Wednesday, June 6, 2012

Dresden - last day with group


We spent Tuesday in Dresden. As most of you know, Dresden was a jewel of a city before the Allies bombed it in WWII. The intense heat created a firestorm that sucked the air out of underground shelters, killing thousands of people (many of them women and children who had flocked to a supposedly safe haven). The bombing raid also destroyed most of Dresden’s magnificent buildings, such as the Frauenkirche (Church of Our Lady). It is only recently that some of these treasures – belonging not only to the Germans or even the Europeans, but everyone – have been restored to something of their former glory.


Our first stop after the 2.5-hr. bus ride from Berlin was the Neue Synagogue.
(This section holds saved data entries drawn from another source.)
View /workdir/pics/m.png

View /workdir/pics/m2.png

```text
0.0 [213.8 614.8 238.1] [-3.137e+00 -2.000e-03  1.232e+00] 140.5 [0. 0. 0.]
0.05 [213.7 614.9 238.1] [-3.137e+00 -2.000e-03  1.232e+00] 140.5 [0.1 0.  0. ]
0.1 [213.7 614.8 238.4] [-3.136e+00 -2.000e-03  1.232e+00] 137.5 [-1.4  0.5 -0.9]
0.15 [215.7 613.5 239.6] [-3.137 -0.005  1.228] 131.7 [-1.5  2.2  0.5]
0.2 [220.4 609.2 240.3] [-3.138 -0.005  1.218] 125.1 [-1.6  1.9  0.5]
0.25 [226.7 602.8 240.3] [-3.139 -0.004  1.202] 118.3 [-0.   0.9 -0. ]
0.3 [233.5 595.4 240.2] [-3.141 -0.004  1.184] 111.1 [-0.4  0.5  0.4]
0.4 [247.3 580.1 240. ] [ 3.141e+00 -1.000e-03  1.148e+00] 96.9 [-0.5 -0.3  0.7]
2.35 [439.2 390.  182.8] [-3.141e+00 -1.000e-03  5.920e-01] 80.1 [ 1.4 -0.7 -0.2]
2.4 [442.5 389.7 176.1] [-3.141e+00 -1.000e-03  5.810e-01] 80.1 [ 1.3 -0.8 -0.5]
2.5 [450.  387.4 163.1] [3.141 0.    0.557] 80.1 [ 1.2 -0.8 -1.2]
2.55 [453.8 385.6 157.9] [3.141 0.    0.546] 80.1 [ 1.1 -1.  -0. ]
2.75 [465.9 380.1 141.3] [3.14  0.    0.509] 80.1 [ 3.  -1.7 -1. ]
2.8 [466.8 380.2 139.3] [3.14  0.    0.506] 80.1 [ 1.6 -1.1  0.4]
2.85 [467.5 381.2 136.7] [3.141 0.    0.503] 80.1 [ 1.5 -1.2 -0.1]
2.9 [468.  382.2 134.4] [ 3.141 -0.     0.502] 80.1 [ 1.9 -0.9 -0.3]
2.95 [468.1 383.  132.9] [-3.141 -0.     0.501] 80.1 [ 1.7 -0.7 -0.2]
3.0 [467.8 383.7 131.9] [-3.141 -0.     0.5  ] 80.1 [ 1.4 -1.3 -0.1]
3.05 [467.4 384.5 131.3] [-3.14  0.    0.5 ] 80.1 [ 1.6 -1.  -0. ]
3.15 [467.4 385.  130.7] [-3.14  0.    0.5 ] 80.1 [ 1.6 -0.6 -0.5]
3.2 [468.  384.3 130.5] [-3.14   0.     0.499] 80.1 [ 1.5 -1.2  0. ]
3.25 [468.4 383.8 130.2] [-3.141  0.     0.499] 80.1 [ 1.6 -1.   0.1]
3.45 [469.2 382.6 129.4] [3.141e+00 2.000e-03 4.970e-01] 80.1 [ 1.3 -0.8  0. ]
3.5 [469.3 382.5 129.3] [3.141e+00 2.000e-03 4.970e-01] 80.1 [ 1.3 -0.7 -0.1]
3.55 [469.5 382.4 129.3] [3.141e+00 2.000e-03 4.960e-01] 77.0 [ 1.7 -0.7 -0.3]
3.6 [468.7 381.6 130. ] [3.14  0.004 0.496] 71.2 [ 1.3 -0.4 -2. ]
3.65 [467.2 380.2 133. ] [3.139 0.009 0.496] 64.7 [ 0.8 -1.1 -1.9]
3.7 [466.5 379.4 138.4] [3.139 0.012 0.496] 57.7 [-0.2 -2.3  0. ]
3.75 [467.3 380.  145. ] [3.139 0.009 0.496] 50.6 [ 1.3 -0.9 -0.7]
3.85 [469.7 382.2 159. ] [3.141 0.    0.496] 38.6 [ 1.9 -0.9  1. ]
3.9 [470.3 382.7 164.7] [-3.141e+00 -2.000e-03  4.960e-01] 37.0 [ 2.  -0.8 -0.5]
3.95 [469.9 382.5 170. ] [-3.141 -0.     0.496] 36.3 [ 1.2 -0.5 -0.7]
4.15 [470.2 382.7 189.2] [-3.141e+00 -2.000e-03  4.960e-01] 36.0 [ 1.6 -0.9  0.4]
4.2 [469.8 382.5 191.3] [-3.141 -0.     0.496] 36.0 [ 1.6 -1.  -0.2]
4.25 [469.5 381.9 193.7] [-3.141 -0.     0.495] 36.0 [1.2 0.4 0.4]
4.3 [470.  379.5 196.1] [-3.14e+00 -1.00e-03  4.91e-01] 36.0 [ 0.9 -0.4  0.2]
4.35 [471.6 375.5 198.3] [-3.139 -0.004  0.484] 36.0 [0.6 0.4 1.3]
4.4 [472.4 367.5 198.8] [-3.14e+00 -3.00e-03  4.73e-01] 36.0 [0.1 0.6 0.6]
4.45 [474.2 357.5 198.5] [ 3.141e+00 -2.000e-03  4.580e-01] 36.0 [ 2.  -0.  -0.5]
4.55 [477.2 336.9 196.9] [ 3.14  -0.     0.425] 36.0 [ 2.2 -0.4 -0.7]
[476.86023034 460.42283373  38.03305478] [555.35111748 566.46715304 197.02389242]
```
The original was not destroyed in the Allied bombing but on Nov. 9, 1938: on Kristallnacht. On that night, many Jewish buildings (residences, shops, and houses of worship) across Germany took the brunt of growing aggression – a taste of far more brutal crackdowns to come.
The replacement synagogue is basically a box, a well-designed and constructed but uninspiring box barely 10 years old. While I liked the high ceiling (a deliberate choice by the architect when he learned that the Dresden city planners wouldn’t let him build on the entire original site – more narrow and up was okay), I did not find that its other features suggested a house of worship, shall we say.
In the adjoining community center, we met with Michael Hurshell, the artistic director of the The New Jewish Chamber Philharmonic, Dresden. He explained how he ended up in Dresden after being born and raised in Seattle, and why his orchestra plays work by Jewish composers, many of whom have slid into undeserved obscurity since the turbulent first few decades of the 20th century. Music has no borders, he implied. It has the power to bring people together instead of underscoring their differences. Very uplifting to hear this!
In our remaining time, under gloomy skies, we had a quick look through the art gallery, where Raphael’s most famous Madonna had been on display since early May. I can’t remember running through a gallery like that before! We were really under the eye of the clock. As the Lucas Cranach “Adam and Eve” was in the vault, and I could see only a few other German and Flemish works, I think I could have given the gallery a pass. Anyone with a penchant for Italian religious art would have been begging to stay another two hours! I have lost any taste for that – or perhaps I feel fonder of German art because, well, I’m in Germany.
As the cool day seemed to get even cooler, we visited the Frauenkirche, then decided to have Kaffee und Kuchen in a tearoom before heading back to Berlin earlier than planned. I had a hot chocolate that really woke me up, while the rest of the group sampled the tortes. (I’d had enough yummy cake at lunch, at the synagogue, after vegetarian couscous.)
We returned to Berlin around 8:00, as the sky cleared a bit, and ate (much later) at a fancy place called Oxymoron. Tired of pasta – about the only veg option at most fancy places – I had potatoes and white asparagus, period. They actually hit the spot
A bunch of us said our good-byes outside the hotel, and thanked Naomi for all her expertise, patience, good humor, and kindness. We will never forget this trip, much of it thanks to her.